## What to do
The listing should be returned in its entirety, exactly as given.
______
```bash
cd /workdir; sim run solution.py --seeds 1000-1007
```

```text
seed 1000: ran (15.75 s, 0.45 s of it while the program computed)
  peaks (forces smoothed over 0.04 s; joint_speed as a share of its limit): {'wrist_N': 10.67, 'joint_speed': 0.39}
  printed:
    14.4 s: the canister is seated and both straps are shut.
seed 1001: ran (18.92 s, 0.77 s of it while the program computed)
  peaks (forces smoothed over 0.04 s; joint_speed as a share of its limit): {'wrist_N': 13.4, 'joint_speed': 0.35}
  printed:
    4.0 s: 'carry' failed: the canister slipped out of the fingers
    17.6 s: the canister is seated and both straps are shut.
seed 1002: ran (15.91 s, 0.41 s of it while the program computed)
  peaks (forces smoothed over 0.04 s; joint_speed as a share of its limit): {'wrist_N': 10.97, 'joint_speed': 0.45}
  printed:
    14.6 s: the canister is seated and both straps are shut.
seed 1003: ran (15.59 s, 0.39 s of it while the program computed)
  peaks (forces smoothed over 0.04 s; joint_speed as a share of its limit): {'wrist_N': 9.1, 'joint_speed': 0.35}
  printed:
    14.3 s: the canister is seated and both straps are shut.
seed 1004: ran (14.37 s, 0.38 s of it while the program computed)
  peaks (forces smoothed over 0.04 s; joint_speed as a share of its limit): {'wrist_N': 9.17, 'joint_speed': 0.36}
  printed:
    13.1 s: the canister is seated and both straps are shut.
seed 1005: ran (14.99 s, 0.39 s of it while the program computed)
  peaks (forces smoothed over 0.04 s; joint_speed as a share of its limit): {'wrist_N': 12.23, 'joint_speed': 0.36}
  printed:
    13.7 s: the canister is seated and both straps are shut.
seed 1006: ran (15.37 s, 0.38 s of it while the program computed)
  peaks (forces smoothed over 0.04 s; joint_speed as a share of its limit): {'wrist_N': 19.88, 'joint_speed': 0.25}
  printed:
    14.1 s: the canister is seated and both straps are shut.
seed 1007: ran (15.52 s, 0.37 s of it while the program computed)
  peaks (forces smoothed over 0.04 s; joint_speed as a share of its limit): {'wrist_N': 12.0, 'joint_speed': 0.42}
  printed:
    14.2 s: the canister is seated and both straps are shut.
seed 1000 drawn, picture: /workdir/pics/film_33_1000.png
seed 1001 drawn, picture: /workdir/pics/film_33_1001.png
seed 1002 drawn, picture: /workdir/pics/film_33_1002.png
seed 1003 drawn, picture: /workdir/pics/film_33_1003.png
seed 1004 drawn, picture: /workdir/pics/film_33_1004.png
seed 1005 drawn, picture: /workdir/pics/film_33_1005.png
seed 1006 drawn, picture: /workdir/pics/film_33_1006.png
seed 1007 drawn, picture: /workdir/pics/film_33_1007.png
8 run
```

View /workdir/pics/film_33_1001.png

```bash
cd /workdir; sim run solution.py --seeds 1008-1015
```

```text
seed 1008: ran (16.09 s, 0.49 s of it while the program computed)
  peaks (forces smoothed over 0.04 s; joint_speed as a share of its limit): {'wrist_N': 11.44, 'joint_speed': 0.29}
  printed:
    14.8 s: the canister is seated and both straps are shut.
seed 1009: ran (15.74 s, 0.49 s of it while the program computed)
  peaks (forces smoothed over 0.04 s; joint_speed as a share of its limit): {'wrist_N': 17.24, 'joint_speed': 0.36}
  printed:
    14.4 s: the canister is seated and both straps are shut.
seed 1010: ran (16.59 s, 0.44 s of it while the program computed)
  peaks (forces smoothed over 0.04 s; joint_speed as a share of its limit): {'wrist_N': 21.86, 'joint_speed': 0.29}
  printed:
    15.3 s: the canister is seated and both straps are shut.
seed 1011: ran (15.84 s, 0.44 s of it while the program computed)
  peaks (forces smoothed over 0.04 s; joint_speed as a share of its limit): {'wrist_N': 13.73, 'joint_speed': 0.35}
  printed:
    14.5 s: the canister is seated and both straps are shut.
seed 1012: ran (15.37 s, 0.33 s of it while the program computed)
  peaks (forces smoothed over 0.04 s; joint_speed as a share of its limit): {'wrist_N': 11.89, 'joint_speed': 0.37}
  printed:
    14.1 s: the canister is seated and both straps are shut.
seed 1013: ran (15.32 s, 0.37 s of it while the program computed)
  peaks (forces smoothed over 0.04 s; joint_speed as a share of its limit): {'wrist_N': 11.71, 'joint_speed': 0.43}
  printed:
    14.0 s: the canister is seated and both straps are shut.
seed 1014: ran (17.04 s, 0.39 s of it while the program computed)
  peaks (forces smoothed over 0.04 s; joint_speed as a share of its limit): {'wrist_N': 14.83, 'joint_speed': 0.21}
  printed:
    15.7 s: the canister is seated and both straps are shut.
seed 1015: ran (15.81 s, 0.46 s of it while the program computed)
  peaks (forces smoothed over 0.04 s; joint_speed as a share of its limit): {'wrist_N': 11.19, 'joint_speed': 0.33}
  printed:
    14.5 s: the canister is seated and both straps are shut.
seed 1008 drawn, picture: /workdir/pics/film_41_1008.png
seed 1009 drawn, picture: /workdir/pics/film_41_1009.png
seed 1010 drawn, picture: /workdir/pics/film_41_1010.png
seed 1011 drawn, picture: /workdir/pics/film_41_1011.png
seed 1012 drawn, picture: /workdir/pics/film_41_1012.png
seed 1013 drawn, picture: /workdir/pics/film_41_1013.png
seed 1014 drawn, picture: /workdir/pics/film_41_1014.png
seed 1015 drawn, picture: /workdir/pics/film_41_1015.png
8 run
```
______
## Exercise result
```bash
cd /workdir; sim run solution.py --seeds 1000-1007
```

```text
seed 1000: ran (15.75 s, 0.45 s of it while the program computed)
  peaks (forces smoothed over 0.04 s; joint_speed as a share of its limit): {'wrist_N': 10.67, 'joint_speed': 0.39}
  printed:
    14.4 s: the canister is seated and both straps are shut.
seed 1001: ran (18.92 s, 0.77 s of it while the program computed)
  peaks (forces smoothed over 0.04 s; joint_speed as a share of its limit): {'wrist_N': 13.4, 'joint_speed': 0.35}
  printed:
    4.0 s: 'carry' failed: the canister slipped out of the fingers
    17.6 s: the canister is seated and both straps are shut.
seed 1002: ran (15.91 s, 0.41 s of it while the program computed)
  peaks (forces smoothed over 0.04 s; joint_speed as a share of its limit): {'wrist_N': 10.97, 'joint_speed': 0.45}
  printed:
    14.6 s: the canister is seated and both straps are shut.
seed 1003: ran (15.59 s, 0.39 s of it while the program computed)
  peaks (forces smoothed over 0.04 s; joint_speed as a share of its limit): {'wrist_N': 9.1, 'joint_speed': 0.35}
  printed:
    14.3 s: the canister is seated and both straps are shut.
seed 1004: ran (14.37 s, 0.38 s of it while the program computed)
  peaks (forces smoothed over 0.04 s; joint_speed as a share of its limit): {'wrist_N': 9.17, 'joint_speed': 0.36}
  printed:
    13.1 s: the canister is seated and both straps are shut.
seed 1005: ran (14.99 s, 0.39 s of it while the program computed)
  peaks (forces smoothed over 0.04 s; joint_speed as a share of its limit): {'wrist_N': 12.23, 'joint_speed': 0.36}
  printed:
    13.7 s: the canister is seated and both straps are shut.
seed 1006: ran (15.37 s, 0.38 s of it while the program computed)
  peaks (forces smoothed over 0.04 s; joint_speed as a share of its limit): {'wrist_N': 19.88, 'joint_speed': 0.25}
  printed:
    14.1 s: the canister is seated and both straps are shut.
seed 1007: ran (15.52 s, 0.37 s of it while the program computed)
  peaks (forces smoothed over 0.04 s; joint_speed as a share of its limit): {'wrist_N': 12.0, 'joint_speed': 0.42}
  printed:
    14.2 s: the canister is seated and both straps are shut.
seed 1000 drawn, picture: /workdir/pics/film_33_1000.png
seed 1001 drawn, picture: /workdir/pics/film_33_1001.png
seed 1002 drawn, picture: /workdir/pics/film_33_1002.png
seed 1003 drawn, picture: /workdir/pics/film_33_1003.png
seed 1004 drawn, picture: /workdir/pics/film_33_1004.png
seed 1005 drawn, picture: /workdir/pics/film_33_1005.png
seed 1006 drawn, picture: /workdir/pics/film_33_1006.png
seed 1007 drawn, picture: /workdir/pics/film_33_1007.png
8 run
```

View /workdir/pics/film_33_1001.png

```bash
cd /workdir; sim run solution.py --seeds 1008-1015
```

```text
seed 1008: ran (16.09 s, 0.49 s of it while the program computed)
  peaks (forces smoothed over 0.04 s; joint_speed as a share of its limit): {'wrist_N': 11.44, 'joint_speed': 0.29}
  printed:
    14.8 s: the canister is seated and both straps are shut.
seed 1009: ran (15.74 s, 0.49 s of it while the program computed)
  peaks (forces smoothed over 0.04 s; joint_speed as a share of its limit): {'wrist_N': 17.24, 'joint_speed': 0.36}
  printed:
    14.4 s: the canister is seated and both straps are shut.
seed 1010: ran (16.59 s, 0.44 s of it while the program computed)
  peaks (forces smoothed over 0.04 s; joint_speed as a share of its limit): {'wrist_N': 21.86, 'joint_speed': 0.29}
  printed:
    15.3 s: the canister is seated and both straps are shut.
seed 1011: ran (15.84 s, 0.44 s of it while the program computed)
  peaks (forces smoothed over 0.04 s; joint_speed as a share of its limit): {'wrist_N': 13.73, 'joint_speed': 0.35}
  printed:
    14.5 s: the canister is seated and both straps are shut.
seed 1012: ran (15.37 s, 0.33 s of it while the program computed)
  peaks (forces smoothed over 0.04 s; joint_speed as a share of its limit): {'wrist_N': 11.89, 'joint_speed': 0.37}
  printed:
    14.1 s: the canister is seated and both straps are shut.
seed 1013: ran (15.32 s, 0.37 s of it while the program computed)
  peaks (forces smoothed over 0.04 s; joint_speed as a share of its limit): {'wrist_N': 11.71, 'joint_speed': 0.43}
  printed:
    14.0 s: the canister is seated and both straps are shut.
seed 1014: ran (17.04 s, 0.39 s of it while the program computed)
  peaks (forces smoothed over 0.04 s; joint_speed as a share of its limit): {'wrist_N': 14.83, 'joint_speed': 0.21}
  printed:
    15.7 s: the canister is seated and both straps are shut.
seed 1015: ran (15.81 s, 0.46 s of it while the program computed)
  peaks (forces smoothed over 0.04 s; joint_speed as a share of its limit): {'wrist_N': 11.19, 'joint_speed': 0.33}
  printed:
    14.5 s: the canister is seated and both straps are shut.
seed 1008 drawn, picture: /workdir/pics/film_41_1008.png
seed 1009 drawn, picture: /workdir/pics/film_41_1009.png
seed 1010 drawn, picture: /workdir/pics/film_41_1010.png
seed 1011 drawn, picture: /workdir/pics/film_41_1011.png
seed 1012 drawn, picture: /workdir/pics/film_41_1012.png
seed 1013 drawn, picture: /workdir/pics/film_41_1013.png
seed 1014 drawn, picture: /workdir/pics/film_41_1014.png
seed 1015 drawn, picture: /workdir/pics/film_41_1015.png
8 run
```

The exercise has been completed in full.